AGRC2001 - You are what your grandma ate

Inheritance refers to the transmission of phenotypic characteristics from parents to offspring, leading to relatives resembling each other.
Genetics is based on DNA sequence, a unique string of A's, T's, G's, and C's present in every cell.
Within an individual, the DNA sequence is identical in all somatic cells (muscle, liver, gut, brain).
Gametes have variable DNA due to meiosis, making each sperm's haploid DNA unique and consequential to the offspring's phenotype.

Epigenetics involves reversible alterations to chemical tags (marks) on DNA or histone proteins, not the DNA sequence itself.
These tags can be added or removed, affecting gene expression.
CpG methylation and histone acetylation are examples of such modifications.
Modern screens analyze CpG methylation across the genome.
Enzymes like DNA methyltransferases and histone acetylases catalyze these processes.
Chemical tags influence gene expression by controlling access to DNA promoter regions, with closed chromatin structures hindering gene activation.

Epigenetics raises the possibility that the environment can impact inheritance through chemical tags.
This idea revisits the debate between Darwinian (natural selection) and Lamarckian (inheritance of acquired characteristics) perspectives.
Lamarck believed that traits acquired during a parent's lifetime could be passed on, while Darwin believed inheritance was based on predispositions.
The modern understanding of genetics aligns more with Darwin's view.

Epigenetic tags can survive mitosis (cell division) and sometimes meiosis (gamete formation).
Survival through mitosis allows propagation within tissues.
Survival through meiosis could lead to the inheritance of chemical tags, impacting gene expression based on parental lifestyle choices.
Convincing examples of epigenetic inheritance are rare.
The in utero environment can affect the baby through nutrient availability and biochemistry without epigenetic mechanisms.
Emma Whitelaw's work demonstrated epigenetic inheritance in mice coat color (Agouti phenotype), where maternal diet influenced DNA methylation at the Agouti gene's promoter.
Supplementation with methyl donors during pregnancy increased methylation, resulting in darker coats and lower obesity risk in offspring.

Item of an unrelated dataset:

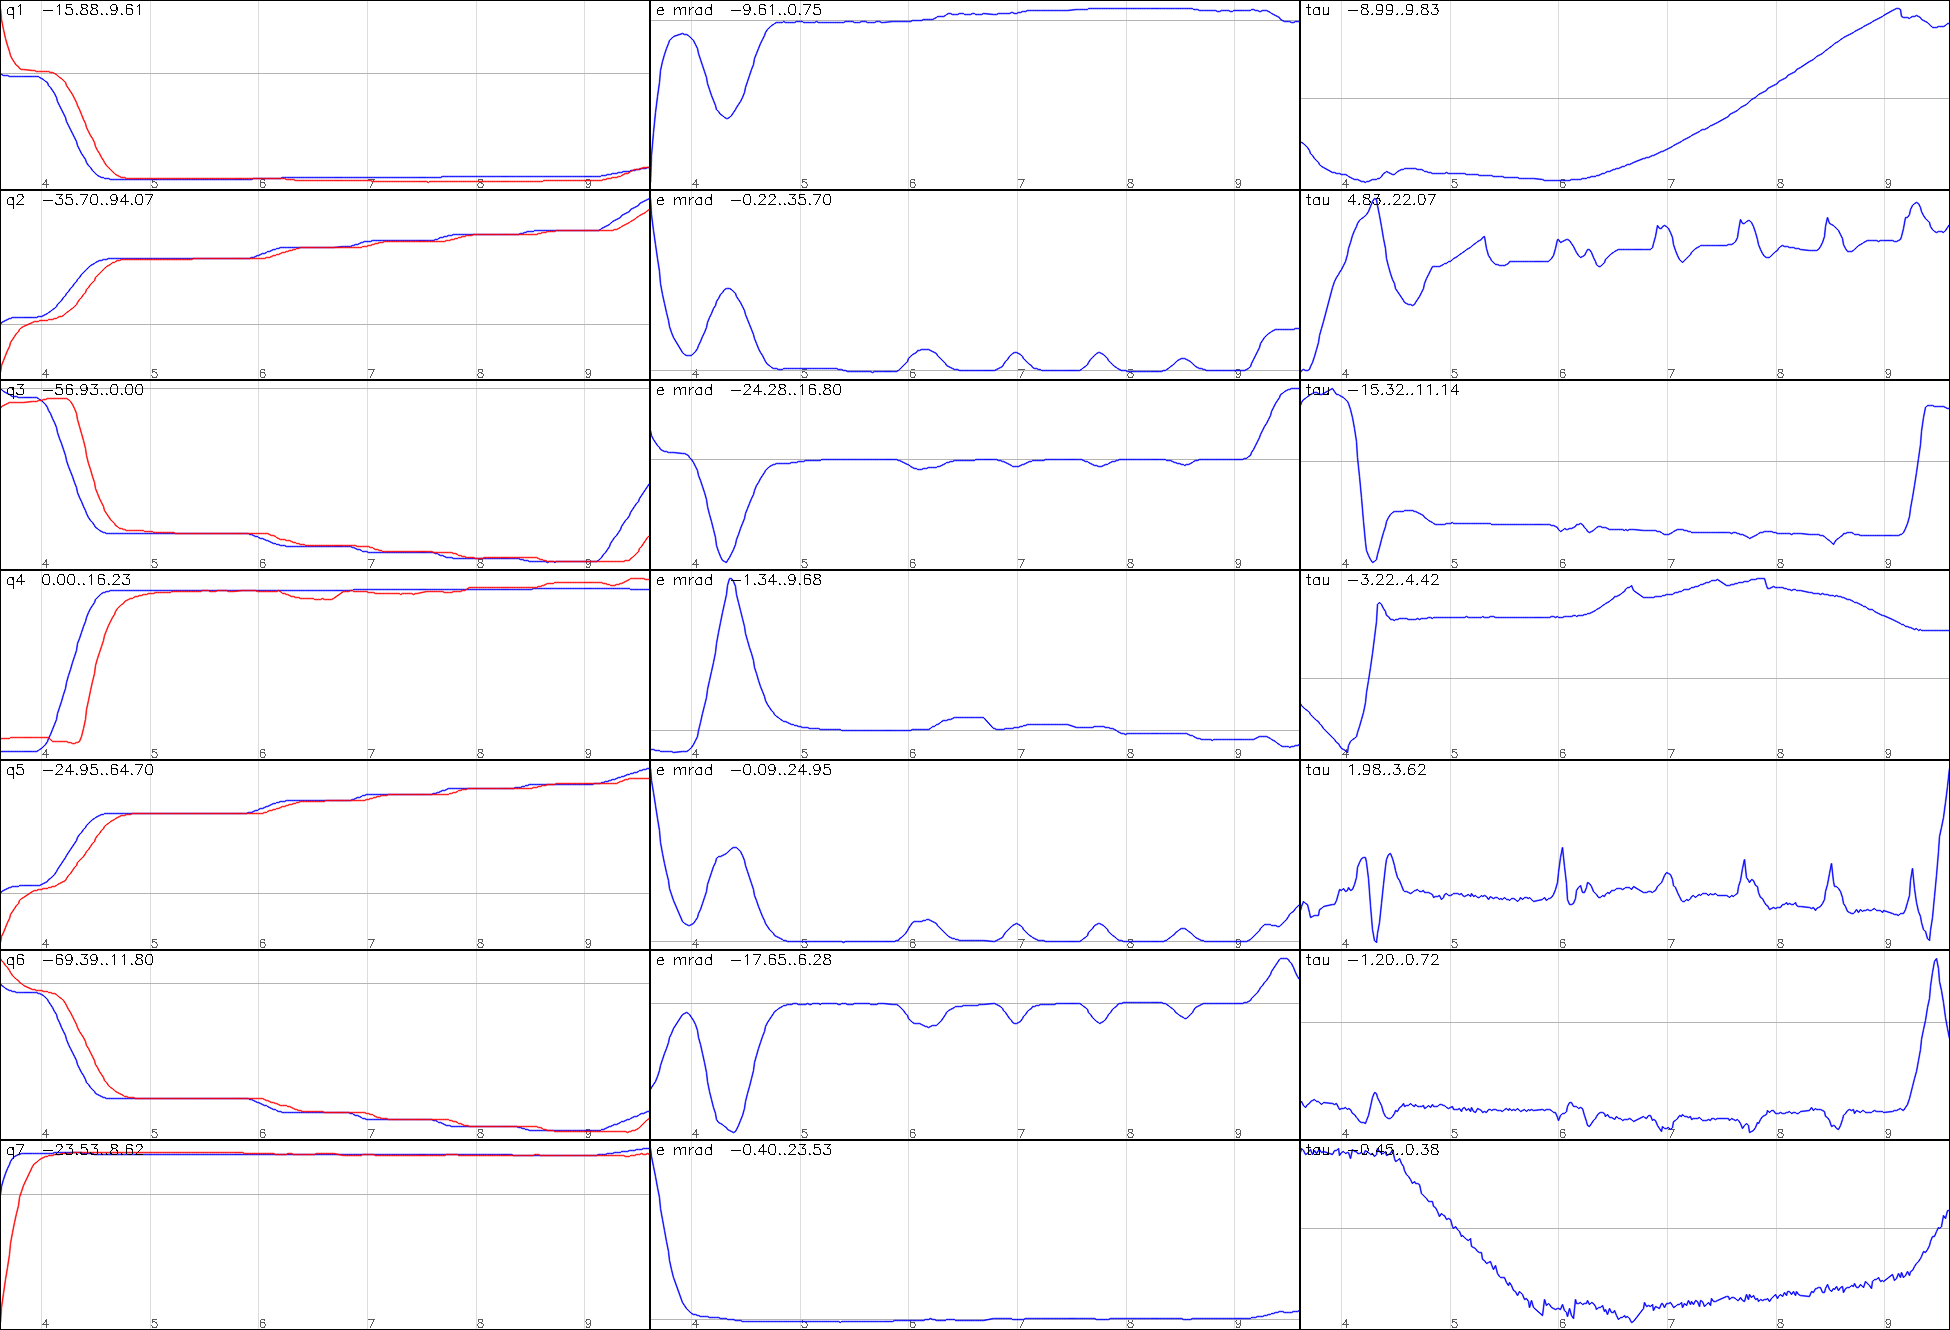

Most events in our lives are not passed on to offspring.
The inheritance system protects gametes from insults applied to the soma (UV irradiation, physical damage).
Epigenetic marks are erased during gametogenesis, and the genome is largely demethylated after fertilization.
This ensures totipotency, allowing cells to form all tissues.

Epigenetic phenomena play a role in gene expression on a within-individual basis, working with Transcription Factors (TFs).
Transcription Factors are more critical in the gene regulatory network, as their induction is necessary and sufficient for cell differentiation (e.g., MyOD1 for muscle cell production).
Epigenetic modifiers can induce phenotypes like heart and bone hypertrophy, but are not sufficient for differentiation.

Epigenetics is implicated in parent-of-origin effects, such as differences between mules and hinnies.
The Callipyge sheep breed demonstrates polar overdominance, where heterozygote offspring only express the phenotype when the mutant allele comes from the sire.

Eating a balanced diet is crucial for health.
Vitamin C deficiency leads to scurvy.
Dietary protein provides amino acids for protein synthesis, including essential amino acids like lysine and methionine.
Methyl group synthesis requires nutrients from both plants (folate) and animals (B12).

Maternal undernourishment during pregnancy can restrict nutrients to the developing baby.
Alcohol, caffeine, and other bioactives can have predictable consequences.
Lactation is a pressure point, as compounds ingested by the mother can transfer to the infant through breast milk.

The statement that "you are what your grandma ate" is contentious.
It suggests that grandparental environmental exposure can lead to phenotypic consequences in grandchildren.
Some epidemiological evidence exists (e.g., the Dutch famine and childhood predisposition to obesity, inter-generational methylation status of IGF2).
Controlled experimental data is less available.